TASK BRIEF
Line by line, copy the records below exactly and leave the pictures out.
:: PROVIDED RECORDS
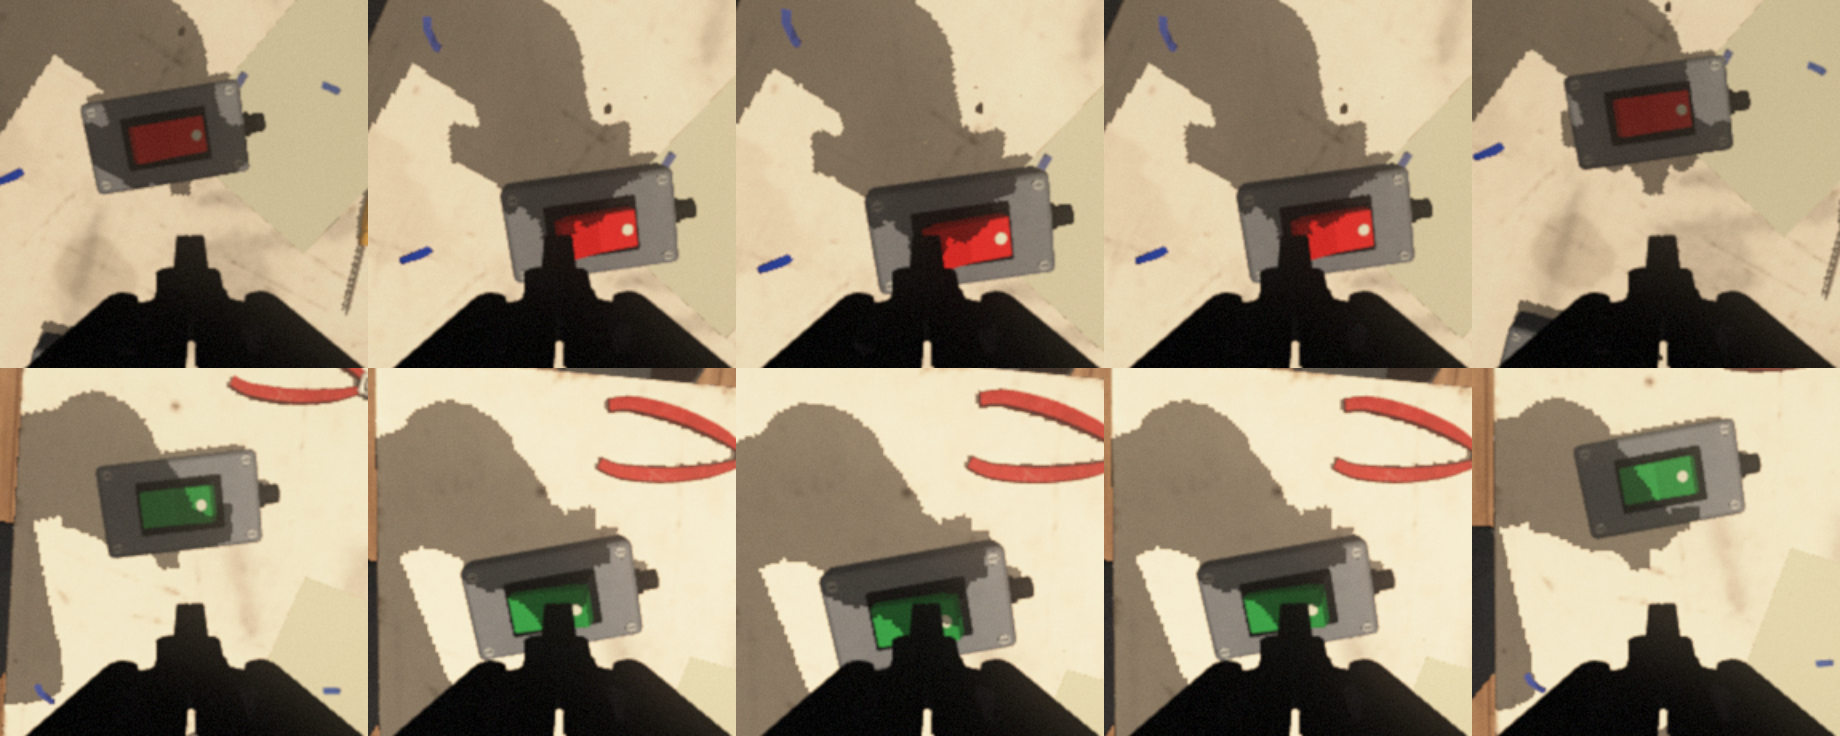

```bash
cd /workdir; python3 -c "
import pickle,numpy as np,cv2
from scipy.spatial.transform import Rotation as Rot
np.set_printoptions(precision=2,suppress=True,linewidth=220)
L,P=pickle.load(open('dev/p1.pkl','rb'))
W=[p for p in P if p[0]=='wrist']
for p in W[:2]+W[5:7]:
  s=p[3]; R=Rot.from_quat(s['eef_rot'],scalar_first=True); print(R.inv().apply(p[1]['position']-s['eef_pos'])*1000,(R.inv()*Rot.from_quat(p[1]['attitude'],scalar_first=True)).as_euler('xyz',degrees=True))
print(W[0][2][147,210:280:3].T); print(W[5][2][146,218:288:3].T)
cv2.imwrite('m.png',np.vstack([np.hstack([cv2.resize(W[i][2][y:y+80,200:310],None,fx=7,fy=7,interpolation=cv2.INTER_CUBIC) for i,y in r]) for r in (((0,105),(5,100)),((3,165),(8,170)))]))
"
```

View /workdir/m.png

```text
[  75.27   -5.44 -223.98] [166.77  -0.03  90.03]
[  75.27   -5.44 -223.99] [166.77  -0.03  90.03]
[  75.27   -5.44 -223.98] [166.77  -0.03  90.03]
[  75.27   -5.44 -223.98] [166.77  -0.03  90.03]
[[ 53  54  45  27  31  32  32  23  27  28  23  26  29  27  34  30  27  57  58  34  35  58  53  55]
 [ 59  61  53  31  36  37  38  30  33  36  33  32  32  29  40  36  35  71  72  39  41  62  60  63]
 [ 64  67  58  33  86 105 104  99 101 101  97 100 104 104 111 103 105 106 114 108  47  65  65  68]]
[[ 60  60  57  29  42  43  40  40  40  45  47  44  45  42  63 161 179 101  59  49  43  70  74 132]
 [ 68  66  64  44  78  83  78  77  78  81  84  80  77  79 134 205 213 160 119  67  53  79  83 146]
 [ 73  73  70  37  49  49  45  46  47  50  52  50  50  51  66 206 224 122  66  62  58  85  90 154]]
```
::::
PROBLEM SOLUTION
```bash
cd /workdir; python3 -c "
import pickle,numpy as np,cv2
from scipy.spatial.transform import Rotation as Rot
np.set_printoptions(precision=2,suppress=True,linewidth=220)
L,P=pickle.load(open('dev/p1.pkl','rb'))
W=[p for p in P if p[0]=='wrist']
for p in W[:2]+W[5:7]:
  s=p[3]; R=Rot.from_quat(s['eef_rot'],scalar_first=True); print(R.inv().apply(p[1]['position']-s['eef_pos'])*1000,(R.inv()*Rot.from_quat(p[1]['attitude'],scalar_first=True)).as_euler('xyz',degrees=True))
print(W[0][2][147,210:280:3].T); print(W[5][2][146,218:288:3].T)
cv2.imwrite('m.png',np.vstack([np.hstack([cv2.resize(W[i][2][y:y+80,200:310],None,fx=7,fy=7,interpolation=cv2.INTER_CUBIC) for i,y in r]) for r in (((0,105),(5,100)),((3,165),(8,170)))]))
"
```

View /workdir/m.png

```text
[  75.27   -5.44 -223.98] [166.77  -0.03  90.03]
[  75.27   -5.44 -223.99] [166.77  -0.03  90.03]
[  75.27   -5.44 -223.98] [166.77  -0.03  90.03]
[  75.27   -5.44 -223.98] [166.77  -0.03  90.03]
[[ 53  54  45  27  31  32  32  23  27  28  23  26  29  27  34  30  27  57  58  34  35  58  53  55]
 [ 59  61  53  31  36  37  38  30  33  36  33  32  32  29  40  36  35  71  72  39  41  62  60  63]
 [ 64  67  58  33  86 105 104  99 101 101  97 100 104 104 111 103 105 106 114 108  47  65  65  68]]
[[ 60  60  57  29  42  43  40  40  40  45  47  44  45  42  63 161 179 101  59  49  43  70  74 132]
 [ 68  66  64  44  78  83  78  77  78  81  84  80  77  79 134 205 213 160 119  67  53  79  83 146]
 [ 73  73  70  37  49  49  45  46  47  50  52  50  50  51  66 206 224 122  66  62  58  85  90 154]]
```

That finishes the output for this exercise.